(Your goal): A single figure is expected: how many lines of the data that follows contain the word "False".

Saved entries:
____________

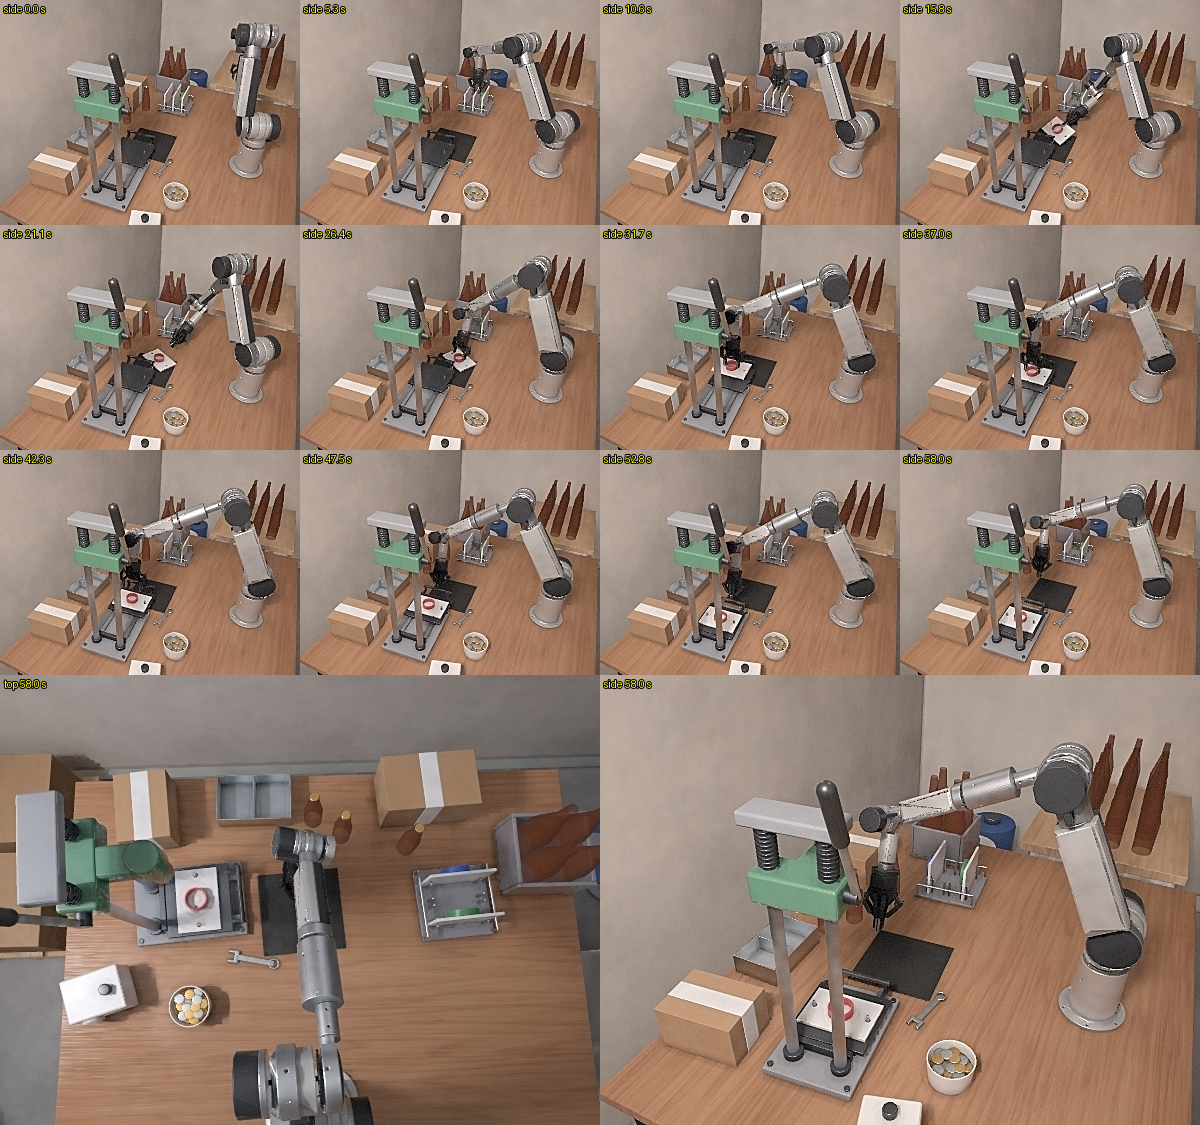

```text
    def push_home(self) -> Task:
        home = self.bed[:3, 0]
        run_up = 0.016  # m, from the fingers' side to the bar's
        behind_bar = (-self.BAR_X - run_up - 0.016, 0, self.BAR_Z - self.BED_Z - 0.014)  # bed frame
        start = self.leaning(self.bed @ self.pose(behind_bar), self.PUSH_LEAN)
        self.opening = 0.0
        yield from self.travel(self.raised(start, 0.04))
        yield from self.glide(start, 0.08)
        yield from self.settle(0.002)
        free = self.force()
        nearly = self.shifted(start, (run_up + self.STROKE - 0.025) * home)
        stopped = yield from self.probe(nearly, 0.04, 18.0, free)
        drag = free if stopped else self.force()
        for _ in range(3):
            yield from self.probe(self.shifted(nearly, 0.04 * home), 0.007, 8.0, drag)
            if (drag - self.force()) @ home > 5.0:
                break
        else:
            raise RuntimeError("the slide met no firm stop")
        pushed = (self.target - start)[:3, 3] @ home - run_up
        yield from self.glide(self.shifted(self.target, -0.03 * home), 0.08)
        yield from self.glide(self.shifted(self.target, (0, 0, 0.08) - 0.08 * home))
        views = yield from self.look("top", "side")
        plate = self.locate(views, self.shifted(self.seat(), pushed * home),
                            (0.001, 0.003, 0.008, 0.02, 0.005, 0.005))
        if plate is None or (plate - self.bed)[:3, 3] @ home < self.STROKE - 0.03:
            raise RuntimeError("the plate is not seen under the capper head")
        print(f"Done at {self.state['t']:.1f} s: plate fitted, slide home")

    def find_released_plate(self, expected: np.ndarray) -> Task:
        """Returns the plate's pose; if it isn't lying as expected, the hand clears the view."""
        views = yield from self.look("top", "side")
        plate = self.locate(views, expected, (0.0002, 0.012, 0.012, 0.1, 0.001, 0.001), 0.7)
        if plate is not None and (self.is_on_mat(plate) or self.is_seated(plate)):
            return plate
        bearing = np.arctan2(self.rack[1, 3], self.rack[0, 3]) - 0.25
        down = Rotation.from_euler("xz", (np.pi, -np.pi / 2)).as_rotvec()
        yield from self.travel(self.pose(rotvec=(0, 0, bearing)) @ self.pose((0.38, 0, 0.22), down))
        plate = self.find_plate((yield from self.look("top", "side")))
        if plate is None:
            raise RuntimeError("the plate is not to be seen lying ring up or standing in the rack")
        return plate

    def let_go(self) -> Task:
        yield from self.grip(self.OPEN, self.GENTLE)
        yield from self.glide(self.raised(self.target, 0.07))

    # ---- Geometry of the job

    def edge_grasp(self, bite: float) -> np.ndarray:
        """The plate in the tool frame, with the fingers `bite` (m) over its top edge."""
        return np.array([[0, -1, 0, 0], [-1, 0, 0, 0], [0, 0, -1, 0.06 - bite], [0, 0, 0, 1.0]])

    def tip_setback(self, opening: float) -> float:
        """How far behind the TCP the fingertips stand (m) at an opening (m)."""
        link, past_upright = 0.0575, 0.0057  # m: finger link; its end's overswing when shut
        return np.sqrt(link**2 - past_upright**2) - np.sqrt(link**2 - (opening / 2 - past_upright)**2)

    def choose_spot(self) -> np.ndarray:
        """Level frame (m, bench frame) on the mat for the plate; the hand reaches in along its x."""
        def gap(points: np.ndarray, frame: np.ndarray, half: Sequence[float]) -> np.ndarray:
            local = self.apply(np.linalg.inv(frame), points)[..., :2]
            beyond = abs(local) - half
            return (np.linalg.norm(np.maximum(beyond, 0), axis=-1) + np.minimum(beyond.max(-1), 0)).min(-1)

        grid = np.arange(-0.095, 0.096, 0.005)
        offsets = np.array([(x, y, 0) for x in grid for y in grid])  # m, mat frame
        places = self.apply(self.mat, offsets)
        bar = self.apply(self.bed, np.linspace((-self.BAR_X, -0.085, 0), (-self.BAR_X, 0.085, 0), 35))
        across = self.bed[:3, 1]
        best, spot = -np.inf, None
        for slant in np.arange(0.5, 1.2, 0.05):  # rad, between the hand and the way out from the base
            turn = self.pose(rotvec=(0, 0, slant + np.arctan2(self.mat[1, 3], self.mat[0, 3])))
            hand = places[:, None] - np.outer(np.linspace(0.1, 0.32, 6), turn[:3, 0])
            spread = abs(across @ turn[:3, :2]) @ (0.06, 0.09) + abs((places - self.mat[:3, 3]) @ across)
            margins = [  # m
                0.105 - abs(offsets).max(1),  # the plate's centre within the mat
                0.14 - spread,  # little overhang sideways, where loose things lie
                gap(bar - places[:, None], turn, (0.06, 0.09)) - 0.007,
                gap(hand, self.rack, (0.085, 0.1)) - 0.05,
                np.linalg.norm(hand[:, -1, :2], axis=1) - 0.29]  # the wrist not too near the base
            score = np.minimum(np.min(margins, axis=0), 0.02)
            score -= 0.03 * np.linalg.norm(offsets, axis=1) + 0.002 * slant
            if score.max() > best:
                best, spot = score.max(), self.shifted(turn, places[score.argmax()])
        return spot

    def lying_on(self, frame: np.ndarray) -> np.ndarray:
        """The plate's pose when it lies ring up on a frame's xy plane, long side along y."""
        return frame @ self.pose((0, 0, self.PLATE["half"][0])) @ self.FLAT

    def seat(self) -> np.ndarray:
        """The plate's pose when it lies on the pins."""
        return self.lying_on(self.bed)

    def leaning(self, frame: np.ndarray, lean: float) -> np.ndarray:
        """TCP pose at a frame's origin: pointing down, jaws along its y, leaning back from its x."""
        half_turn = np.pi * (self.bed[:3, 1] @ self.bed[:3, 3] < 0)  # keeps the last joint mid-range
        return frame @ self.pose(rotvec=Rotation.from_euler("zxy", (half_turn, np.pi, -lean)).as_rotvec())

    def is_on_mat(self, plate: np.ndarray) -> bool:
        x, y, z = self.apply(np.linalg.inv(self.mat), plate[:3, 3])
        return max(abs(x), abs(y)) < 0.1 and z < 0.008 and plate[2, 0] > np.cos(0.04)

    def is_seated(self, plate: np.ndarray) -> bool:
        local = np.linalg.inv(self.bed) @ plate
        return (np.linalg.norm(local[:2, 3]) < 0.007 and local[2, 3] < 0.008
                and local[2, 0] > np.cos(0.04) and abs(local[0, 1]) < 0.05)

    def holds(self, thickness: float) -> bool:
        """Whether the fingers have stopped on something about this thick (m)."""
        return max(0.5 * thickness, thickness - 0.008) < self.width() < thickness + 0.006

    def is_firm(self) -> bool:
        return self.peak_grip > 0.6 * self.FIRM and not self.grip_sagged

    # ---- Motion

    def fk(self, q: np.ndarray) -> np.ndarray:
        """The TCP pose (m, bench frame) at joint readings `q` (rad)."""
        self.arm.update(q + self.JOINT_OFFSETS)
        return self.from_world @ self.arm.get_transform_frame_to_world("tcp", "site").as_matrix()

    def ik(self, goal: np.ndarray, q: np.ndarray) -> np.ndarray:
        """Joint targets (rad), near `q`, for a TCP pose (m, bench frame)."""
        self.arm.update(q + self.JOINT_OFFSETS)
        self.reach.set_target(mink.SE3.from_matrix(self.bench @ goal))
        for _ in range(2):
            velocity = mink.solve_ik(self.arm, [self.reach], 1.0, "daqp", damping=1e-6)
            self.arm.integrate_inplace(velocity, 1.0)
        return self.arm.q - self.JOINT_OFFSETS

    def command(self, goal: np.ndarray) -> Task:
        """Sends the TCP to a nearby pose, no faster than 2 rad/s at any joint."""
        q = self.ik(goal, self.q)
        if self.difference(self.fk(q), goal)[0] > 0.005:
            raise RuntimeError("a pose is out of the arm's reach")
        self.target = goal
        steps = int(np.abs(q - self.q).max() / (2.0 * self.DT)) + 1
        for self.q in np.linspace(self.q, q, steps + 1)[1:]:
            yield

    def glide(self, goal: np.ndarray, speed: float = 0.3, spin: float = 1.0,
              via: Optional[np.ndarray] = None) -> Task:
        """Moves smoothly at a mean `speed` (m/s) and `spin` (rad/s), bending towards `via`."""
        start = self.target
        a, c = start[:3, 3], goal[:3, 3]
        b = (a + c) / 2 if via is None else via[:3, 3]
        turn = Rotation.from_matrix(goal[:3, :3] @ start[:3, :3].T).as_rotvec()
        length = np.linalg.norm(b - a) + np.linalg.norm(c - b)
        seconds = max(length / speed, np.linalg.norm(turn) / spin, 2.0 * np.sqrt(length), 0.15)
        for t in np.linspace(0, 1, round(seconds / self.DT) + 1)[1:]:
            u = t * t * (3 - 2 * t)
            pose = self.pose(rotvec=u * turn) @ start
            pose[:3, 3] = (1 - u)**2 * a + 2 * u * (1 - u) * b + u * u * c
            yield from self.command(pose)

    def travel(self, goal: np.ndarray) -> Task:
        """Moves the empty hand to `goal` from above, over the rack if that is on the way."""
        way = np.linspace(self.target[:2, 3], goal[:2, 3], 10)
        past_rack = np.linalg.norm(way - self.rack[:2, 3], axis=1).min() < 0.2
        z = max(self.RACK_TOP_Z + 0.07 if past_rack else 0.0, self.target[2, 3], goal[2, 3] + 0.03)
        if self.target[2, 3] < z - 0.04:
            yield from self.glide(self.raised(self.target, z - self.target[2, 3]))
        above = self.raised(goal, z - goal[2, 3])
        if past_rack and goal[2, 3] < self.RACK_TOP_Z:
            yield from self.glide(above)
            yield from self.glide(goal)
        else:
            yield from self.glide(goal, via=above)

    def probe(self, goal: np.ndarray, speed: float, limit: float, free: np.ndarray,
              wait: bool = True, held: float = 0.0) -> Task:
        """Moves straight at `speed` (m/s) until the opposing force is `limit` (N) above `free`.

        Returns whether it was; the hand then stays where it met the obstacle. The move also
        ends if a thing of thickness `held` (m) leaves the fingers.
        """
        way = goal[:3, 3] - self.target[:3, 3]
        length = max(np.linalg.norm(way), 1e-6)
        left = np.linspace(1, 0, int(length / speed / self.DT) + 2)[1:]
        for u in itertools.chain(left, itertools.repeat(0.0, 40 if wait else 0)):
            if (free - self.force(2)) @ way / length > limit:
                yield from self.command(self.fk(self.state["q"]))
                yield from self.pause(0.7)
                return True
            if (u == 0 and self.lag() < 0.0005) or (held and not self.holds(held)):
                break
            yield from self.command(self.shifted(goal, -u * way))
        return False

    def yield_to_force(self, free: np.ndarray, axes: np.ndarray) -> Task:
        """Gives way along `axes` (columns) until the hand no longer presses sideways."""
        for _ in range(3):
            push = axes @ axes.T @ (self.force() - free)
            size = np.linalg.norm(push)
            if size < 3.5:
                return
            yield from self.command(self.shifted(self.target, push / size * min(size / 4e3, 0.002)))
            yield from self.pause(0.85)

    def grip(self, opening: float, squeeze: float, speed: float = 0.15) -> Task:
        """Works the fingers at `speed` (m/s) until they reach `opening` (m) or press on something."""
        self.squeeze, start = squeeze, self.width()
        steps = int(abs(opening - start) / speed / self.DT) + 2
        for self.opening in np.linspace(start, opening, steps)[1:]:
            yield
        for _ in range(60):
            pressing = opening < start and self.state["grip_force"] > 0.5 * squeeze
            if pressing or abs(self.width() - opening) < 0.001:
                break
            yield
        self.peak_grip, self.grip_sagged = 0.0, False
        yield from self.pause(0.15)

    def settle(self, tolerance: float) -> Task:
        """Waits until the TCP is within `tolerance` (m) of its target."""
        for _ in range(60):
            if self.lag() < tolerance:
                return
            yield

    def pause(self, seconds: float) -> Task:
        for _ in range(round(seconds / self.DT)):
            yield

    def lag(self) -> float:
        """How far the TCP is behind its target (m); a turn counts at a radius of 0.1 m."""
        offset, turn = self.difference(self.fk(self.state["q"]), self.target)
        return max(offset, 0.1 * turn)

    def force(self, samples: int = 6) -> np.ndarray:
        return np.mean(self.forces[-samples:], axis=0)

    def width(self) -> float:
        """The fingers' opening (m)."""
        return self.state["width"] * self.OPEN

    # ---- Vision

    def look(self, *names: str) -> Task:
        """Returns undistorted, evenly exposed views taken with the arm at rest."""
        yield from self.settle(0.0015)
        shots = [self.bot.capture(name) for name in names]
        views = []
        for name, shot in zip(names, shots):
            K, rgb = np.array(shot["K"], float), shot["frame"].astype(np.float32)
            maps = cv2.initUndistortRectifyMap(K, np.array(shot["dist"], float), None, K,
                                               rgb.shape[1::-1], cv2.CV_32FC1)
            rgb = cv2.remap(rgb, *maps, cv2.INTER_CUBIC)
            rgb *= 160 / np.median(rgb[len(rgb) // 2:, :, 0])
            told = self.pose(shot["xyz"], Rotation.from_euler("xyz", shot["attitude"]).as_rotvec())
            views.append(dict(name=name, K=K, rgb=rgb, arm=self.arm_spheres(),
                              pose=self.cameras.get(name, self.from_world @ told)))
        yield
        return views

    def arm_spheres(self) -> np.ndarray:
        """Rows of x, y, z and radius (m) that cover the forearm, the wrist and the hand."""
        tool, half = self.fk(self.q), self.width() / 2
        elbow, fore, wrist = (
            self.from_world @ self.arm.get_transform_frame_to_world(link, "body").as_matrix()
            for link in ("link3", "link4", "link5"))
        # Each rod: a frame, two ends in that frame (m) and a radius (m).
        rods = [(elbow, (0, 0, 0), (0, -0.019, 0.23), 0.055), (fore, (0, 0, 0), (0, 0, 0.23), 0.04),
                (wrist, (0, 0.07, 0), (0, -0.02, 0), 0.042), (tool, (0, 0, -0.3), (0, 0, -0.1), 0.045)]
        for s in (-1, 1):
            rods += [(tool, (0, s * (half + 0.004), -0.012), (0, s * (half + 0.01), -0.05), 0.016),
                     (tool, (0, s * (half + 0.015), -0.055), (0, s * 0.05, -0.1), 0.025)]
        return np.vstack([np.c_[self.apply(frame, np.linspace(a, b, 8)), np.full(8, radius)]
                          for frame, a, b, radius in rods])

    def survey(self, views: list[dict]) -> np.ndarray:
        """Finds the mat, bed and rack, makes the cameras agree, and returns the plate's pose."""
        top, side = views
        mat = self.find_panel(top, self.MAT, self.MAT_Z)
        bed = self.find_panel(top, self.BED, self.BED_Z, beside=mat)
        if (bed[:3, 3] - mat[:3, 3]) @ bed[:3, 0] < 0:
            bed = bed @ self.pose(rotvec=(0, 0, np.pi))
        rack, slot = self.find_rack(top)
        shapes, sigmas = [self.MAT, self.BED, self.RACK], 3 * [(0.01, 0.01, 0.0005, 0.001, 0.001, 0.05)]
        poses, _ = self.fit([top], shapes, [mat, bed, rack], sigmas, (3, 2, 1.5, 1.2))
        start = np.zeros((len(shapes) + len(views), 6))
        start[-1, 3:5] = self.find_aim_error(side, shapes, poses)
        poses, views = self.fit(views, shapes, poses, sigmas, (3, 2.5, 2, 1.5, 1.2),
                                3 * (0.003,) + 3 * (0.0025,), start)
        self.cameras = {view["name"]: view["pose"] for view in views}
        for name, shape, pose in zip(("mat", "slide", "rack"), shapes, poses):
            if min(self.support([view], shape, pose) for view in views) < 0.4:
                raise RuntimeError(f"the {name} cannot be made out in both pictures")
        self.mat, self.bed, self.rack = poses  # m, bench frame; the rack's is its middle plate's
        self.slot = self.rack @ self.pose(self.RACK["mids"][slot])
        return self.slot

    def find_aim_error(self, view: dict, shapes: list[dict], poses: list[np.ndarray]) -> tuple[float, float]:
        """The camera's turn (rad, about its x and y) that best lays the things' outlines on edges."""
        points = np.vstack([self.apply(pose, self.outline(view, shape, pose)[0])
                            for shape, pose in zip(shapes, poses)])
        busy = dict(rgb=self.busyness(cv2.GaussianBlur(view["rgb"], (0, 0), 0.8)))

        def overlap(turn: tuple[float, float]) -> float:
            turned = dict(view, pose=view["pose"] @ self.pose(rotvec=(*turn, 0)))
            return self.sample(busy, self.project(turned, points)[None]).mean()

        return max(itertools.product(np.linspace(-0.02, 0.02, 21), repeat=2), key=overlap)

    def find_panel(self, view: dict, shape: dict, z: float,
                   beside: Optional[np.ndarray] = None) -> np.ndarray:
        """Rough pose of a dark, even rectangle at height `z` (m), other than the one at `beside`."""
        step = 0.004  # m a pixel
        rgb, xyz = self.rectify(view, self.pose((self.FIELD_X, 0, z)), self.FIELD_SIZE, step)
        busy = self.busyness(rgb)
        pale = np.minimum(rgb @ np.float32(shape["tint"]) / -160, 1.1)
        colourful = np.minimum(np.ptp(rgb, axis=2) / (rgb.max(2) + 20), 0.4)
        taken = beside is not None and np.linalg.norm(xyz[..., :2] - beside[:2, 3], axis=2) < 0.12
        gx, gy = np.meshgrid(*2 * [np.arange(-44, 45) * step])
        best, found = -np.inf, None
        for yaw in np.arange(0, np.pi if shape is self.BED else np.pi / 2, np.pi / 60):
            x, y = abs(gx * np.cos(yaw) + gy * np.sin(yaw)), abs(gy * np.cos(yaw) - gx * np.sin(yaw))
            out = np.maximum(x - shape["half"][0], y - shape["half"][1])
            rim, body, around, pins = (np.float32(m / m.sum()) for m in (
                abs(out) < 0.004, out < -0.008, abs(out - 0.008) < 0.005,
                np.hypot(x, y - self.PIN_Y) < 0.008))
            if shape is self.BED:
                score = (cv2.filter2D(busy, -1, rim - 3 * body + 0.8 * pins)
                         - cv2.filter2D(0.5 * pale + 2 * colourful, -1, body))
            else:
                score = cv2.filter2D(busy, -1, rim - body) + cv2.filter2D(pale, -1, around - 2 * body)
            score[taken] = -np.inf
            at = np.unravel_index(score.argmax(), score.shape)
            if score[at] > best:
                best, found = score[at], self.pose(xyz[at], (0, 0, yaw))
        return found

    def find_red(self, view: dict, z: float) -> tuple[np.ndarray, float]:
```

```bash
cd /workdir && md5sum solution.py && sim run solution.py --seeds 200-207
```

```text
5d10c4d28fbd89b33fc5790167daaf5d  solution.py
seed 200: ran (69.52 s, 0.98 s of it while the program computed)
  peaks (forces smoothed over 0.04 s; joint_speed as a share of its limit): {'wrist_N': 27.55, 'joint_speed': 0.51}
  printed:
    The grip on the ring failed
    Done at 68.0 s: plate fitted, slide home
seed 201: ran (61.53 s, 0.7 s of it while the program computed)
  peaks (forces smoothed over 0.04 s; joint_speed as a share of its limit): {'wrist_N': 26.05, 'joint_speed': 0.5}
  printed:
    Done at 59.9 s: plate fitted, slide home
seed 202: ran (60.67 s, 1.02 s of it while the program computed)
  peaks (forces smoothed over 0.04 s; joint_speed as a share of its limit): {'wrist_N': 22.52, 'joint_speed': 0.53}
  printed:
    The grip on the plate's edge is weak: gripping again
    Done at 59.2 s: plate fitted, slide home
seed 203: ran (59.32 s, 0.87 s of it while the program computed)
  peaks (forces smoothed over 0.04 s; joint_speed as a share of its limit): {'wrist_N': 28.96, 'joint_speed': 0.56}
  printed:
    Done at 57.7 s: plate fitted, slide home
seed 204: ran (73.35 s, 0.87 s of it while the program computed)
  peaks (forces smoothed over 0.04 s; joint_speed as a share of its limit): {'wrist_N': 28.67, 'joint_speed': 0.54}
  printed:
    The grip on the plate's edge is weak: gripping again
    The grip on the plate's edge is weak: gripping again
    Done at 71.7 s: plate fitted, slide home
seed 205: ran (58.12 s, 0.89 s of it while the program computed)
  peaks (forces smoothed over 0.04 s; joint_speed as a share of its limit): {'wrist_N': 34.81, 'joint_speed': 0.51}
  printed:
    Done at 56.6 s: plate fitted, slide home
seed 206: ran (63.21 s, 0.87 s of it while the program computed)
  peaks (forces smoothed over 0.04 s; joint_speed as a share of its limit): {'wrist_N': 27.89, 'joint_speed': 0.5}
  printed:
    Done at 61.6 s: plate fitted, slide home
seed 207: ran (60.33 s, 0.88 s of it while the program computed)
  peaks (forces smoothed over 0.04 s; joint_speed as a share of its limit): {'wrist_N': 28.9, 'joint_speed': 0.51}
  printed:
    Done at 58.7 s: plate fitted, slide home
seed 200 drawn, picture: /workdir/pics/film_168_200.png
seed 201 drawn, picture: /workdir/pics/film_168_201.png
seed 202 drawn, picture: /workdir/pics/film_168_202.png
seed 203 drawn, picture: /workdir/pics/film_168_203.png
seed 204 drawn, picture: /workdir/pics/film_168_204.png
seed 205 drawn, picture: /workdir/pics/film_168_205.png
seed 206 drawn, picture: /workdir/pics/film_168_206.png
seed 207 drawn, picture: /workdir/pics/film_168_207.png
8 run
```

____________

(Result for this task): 2